Quote (WhiskeyRunz @ May 27 2023 07:17pm)
Can you explain this better, I don't know much about Twitch, what is a Twitch drop? An incentive to stream or form of payment to a streamer?
So I don't use twitch a lot but my understanding behind the concept is this - you are selected by a company for a twitch drop and the reason that is beneficial to you is it grants you more subs. When a person subscribes to your channel with x number of subs they are granted a cosmetic code or something, not exactly sure since I don't participate. This way the company gets a corporate shill in exchange for the streamer getting more subs. Why would you say bad things about a company granting you more subscribers and helping increase viewership of your stream? Hence it, in a roundabout way controls what streamers can do and say.
It costs the company nothing but in game cosmetics, which lets face it digital assets are easy to come by. So the company gets great PR and the streamer is also happy filling their pocket. It's actually an ingenious way of marketing as it keeps advertising costs down, but probably does more than paying for commercials in modern times. Considering cable is constantly losing subscribers they have to shift their focus elsewhere.

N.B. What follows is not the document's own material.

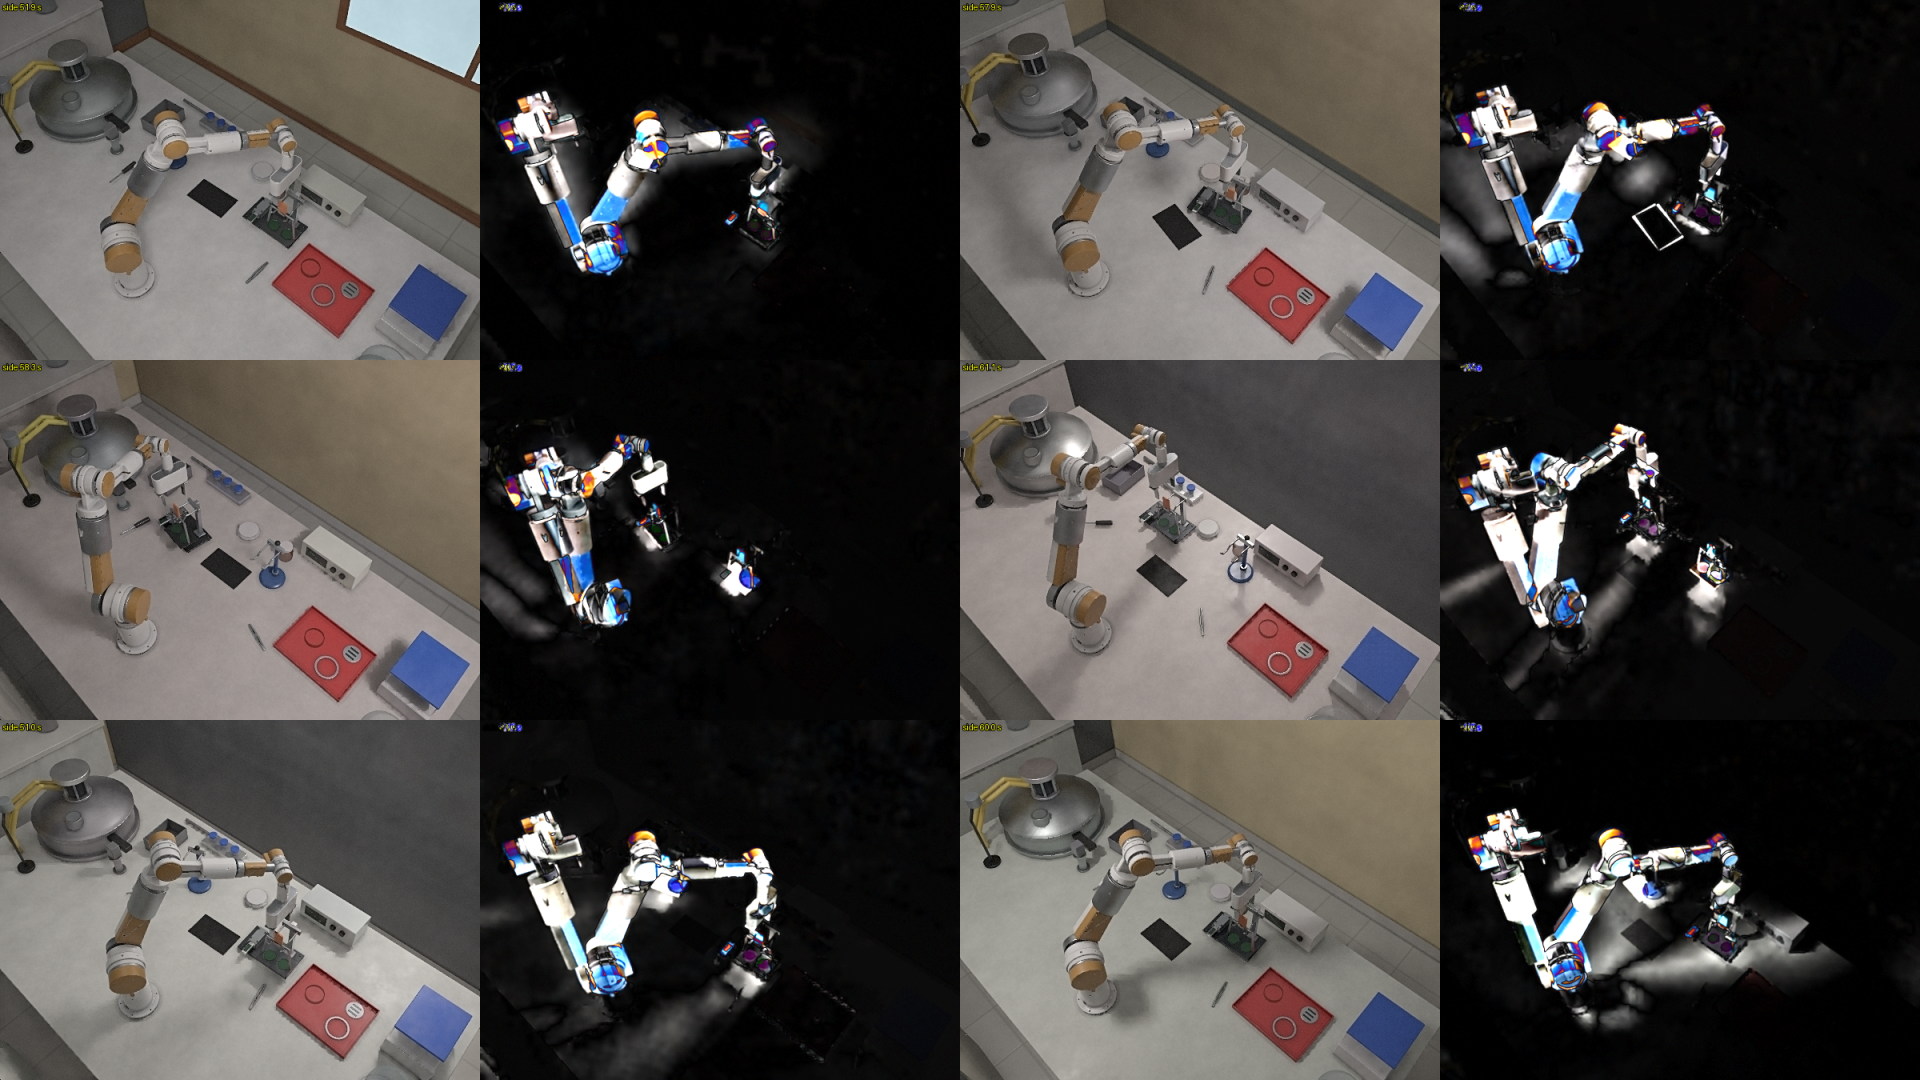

Anyways I don't blame streamers who do it, that's part of their livelyhood, but I also understand that it creates fake levels of hype from the streamers themselves.
I think that's why hog was so upset recently or whatever his name is, excuse me for not remembering I've only seen him in clips. He was not chosen for a twitch drop and thus the attention would be drawn away from his channel.
Found his name it's spelled Hawg, but yeah he's upset nobody will want to watch his channel during the month of twitch drops for D4 or something. I have to admit if I played the game and wanted extra cosmetics I'd be watching those with twitch drops vs those without. It's silly how easily we're manipulated into promoting certain streamers now though.